Decision 3: Encode Processes into Tool Descriptions
Lorikeet lets support teams define workflows that tell the AI agent how to handle specific scenarios. These range from structured workflows that follow exact steps to natural language workflows that give the agent flexibility to adapt. In Coach, our AI assistant, we can guide users through a workflow using a library of skills: first fetch the context, then read best practices, then make your edit. But the MCP predates skills. While the protocol lists resources and prompts, support is patchy and we want our MCP to work with as many AI agents as possible. So we encode processes directly into tool descriptions.
For example, the nudge AI agents trying to edit a workflow are prompted like this: Before calling this tool, you should first get the context of available tools and variables, then read our best practices."
We're essentially programming the agent's behavior through documentation. It sounds like a hack, but it works remarkably well. The model follows the suggested sequence, and the result is more reliable than if we'd left it to figure out the order itself.
Decision 4: Enable Self-Verification
A model works better when it can verify its own work.
This insight drove several design decisions. After an agent configures a workflow, we nudge it to create a test ticket, role play as a customer and verify the workflow behaves as expected. After it configures a tool or a guardrail, we encourage it to add tests and run them.
This isn't just about catching errors. It's about giving the model a feedback loop. When it can test its work and see the results, it can try again and course correct in response to external feedback. We even built regression testing into the flow. Change a tool later? The agent can re-run the existing tests to verify nothing broke.
Simulations are central to this. A scenario defines a customer interaction, mocks the tool responses the agent would normally get from real APIs, and asserts what should happen with the right response, the right tags, the right data extracted. Agents can run these against draft workflows, see what fails, fix the instructions, and re-run until assertions pass.
Security: Scopes, Audit Logs, and Safety Checks
Giving an AI agent write access to your customer support system is a big deal. We took security seriously.
OAuth scopes: Our MCP supports fine-grained scopes. Want read-only access? You can restrict the agent to viewing tickets and workflows without modification rights. The permission model maps directly to our existing user roles: a QA user connecting via MCP has the same permissions they'd have in the web app.
Audit logs: Every action taken through the MCP is logged. If an agent makes a mistake, the agent can look through the audit log and undo its decisions one step at a time.

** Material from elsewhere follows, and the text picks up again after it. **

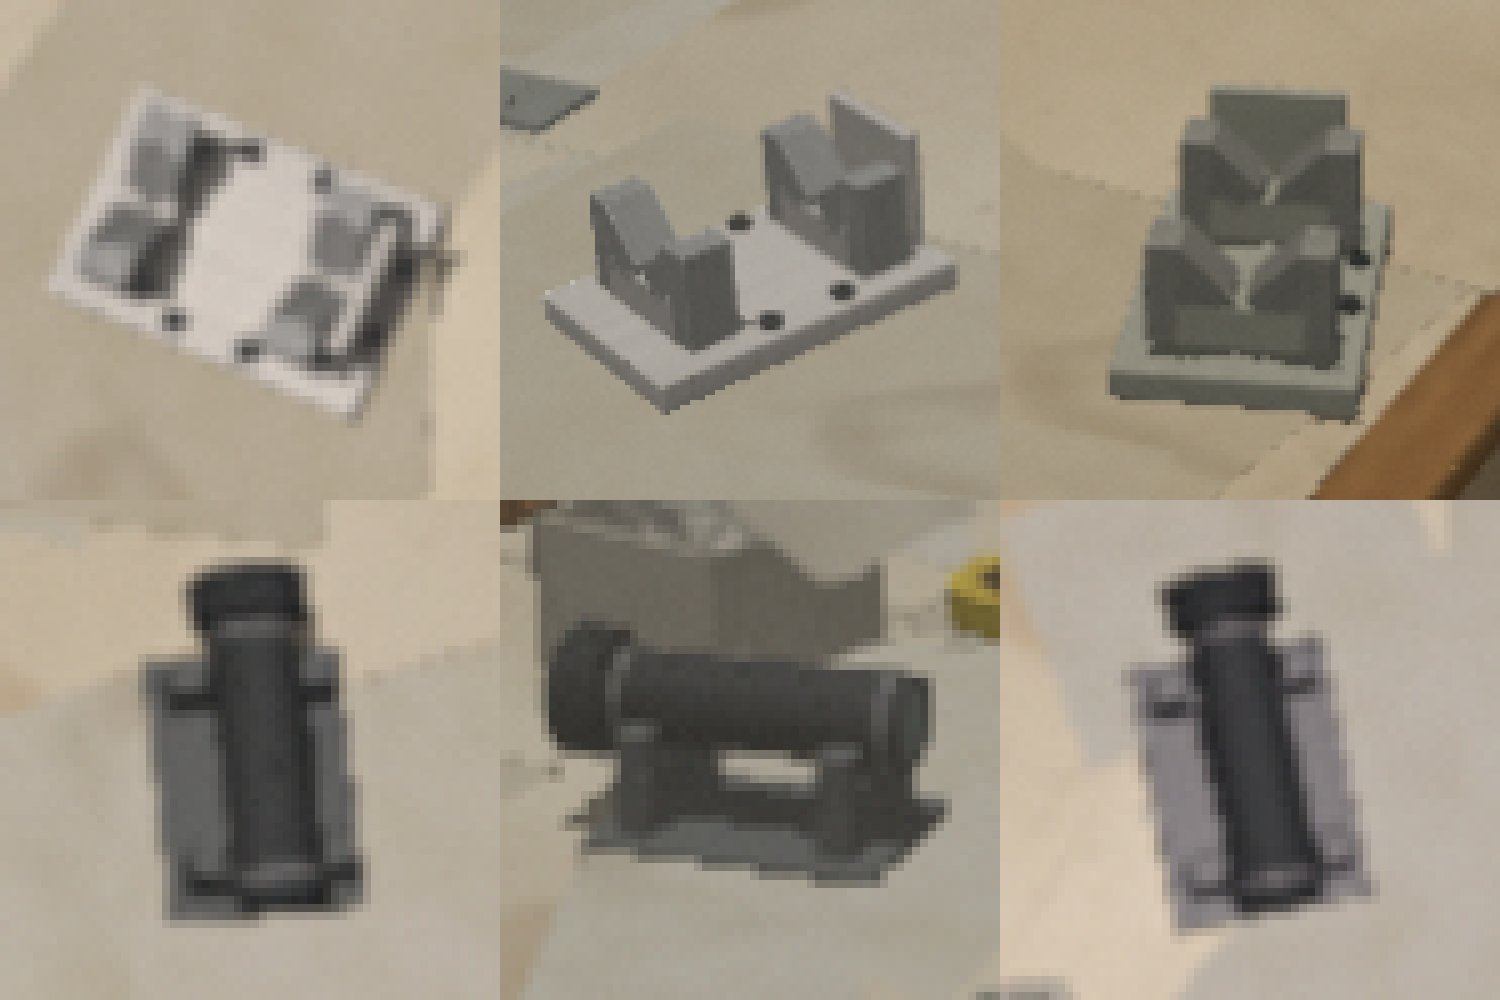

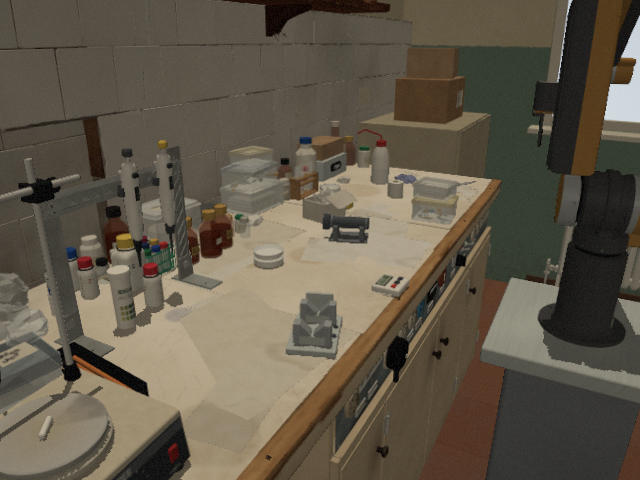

An audit log gives us the confidence to expose powerful capabilities to the MCP by making every tool call reversible.
And we don’t just log what happened, but also why it happened. That last part is important. We require agents to provide a short natural language reason explaining why its calling a tool. This creates an audit trail. When you're reviewing what happened, you don't just see "workflow edited", you see why the agent thought it should make that edit.
Safety checks on dangerous operations: Some operations need guardrails. Deleting a tool? We check if any workflows use it. If they do, the deletion fails with a clear message: remove the tool from those workflows first.
This prevents cascading failures. An over-eager agent can't accidentally break production workflows by deleting a tool they depend on.
The Result
Lorikeet's MCP is, frankly, more complex than most. But complexity doesn't have to mean fragility.
By designing for searchability, writing semantic error messages, encoding processes into tools descriptions, enabling self-verification, and building in real security controls, we've created an MCP that's both powerful and safe.
AI agents using our MCP can configure workflows, build tools, test their work, and iterate while staying within appropriate guardrails. That's the goal: not to limit what AI can do, but to make it safe for AI to do more.